Primero se trató de una investigación personal antes de convertirse en el proyecto de un libro. Cuento en mi libro la génesis, que ocurre cuando un periodista español me pregunta si soy la hija del intelectual francés que entregó al Che. No sabía qué responder, porque mis padres nunca habían respondido mis preguntas sobre su pasado revolucionario. Me enteré en la escuela, por casualidad, de que él había estado en prisión y que, cuando regresó a Francia, evitó referirse a la cuestión. En resumen, a los 40 años ya era hora de que supiera más sobre mis padres. Para saber de dónde vengo. Aquí es donde comenzó mi búsqueda de identidad. Luego siguió la pesquisa en archivos, entrevistas a los amigos de mis padres, la lectura de la prensa de la época y los libros de historiadores. También viajé a Camiri, en Bolivia, localidad que formó parte de la ruta del Che en ese país.
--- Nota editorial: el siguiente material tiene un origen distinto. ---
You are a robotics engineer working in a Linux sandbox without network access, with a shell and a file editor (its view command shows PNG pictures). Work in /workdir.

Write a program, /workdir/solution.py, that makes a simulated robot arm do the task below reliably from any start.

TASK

¿Qué mirada tenía usted sobre los años revolucionarios de sus padres en América Latina y de qué modo esa mirada cambió durante la escritura del libro?

Como dije, no tenía idea del pasado de mis padres. Crecí con un padre escritor y consejero de François Mitterrand y una madre que dirigía la Maison d' Amerique latine, ¡muy lejos de la lucha armada! Fui educada por mis abuelos paternos que eran bon vivants burgueses. Cuando mis padres me enviaron a unas vacaciones en un campamento de juventudes comunistas en Cuba, me dijeron allí que mi padre era un héroe, pero realmente no sabía qué significaba eso. Hoy sé un poco más, pero todavía hay muchas preguntas que han quedado sin respuesta. Es difícil entender una época que no experimentamos.

¿Qué preguntas quedaron sin respuesta?

Muchas. ¿Por qué vamos al otro lado del mundo para participar en un movimiento revolucionario que no podemos imaginar en nuestro país? ¿Cómo se acepta apelar a la violencia para cambiar el mundo? ¿Por qué el Che decidió repentinamente implantar un foco guerrillero en Bolivia? ¿Qué se piensa durante cuatro años de encierro en prisión, como pasó mi padre? ¿Qué pensamos cuando estamos cerca de la muerte? ¿Cómo se puede soportar la tortura y cómo reconstruirse después de algo así? Tengo cientos de preguntas sin respuesta.

¿Cuáles son las dificultades a la hora de escribir sobre un pasado familiar tan vinculado con episodios políticos?

Tengo la suerte de tener una historia familiar que se entrecruza con la gran historia. Ese ya era el caso de mis abuelos, que estaban cerca de las filas de Charles de Gaulle. Mi abuela, Janine Alexandre-Debray, desempeñó un papel notable en la vida política en París. Fue una gran mujer, de las pocas que ocupaban altos cargos oficiales.

¿Qué opina sobre los ideales revolucionarios del pasado y los de la actualidad?

No los juzgo. Intento entender el compromiso político de mis padres. Era un compromiso puro y total. Hubo una contraparte que me costó aceptar, que fue la violencia. Hoy los compromisos políticos suelen ser menos nobles. Para mis padres aquello representaba una ética, una moralidad. Hoy en día, la corrupción se suele imponer sobre la ética.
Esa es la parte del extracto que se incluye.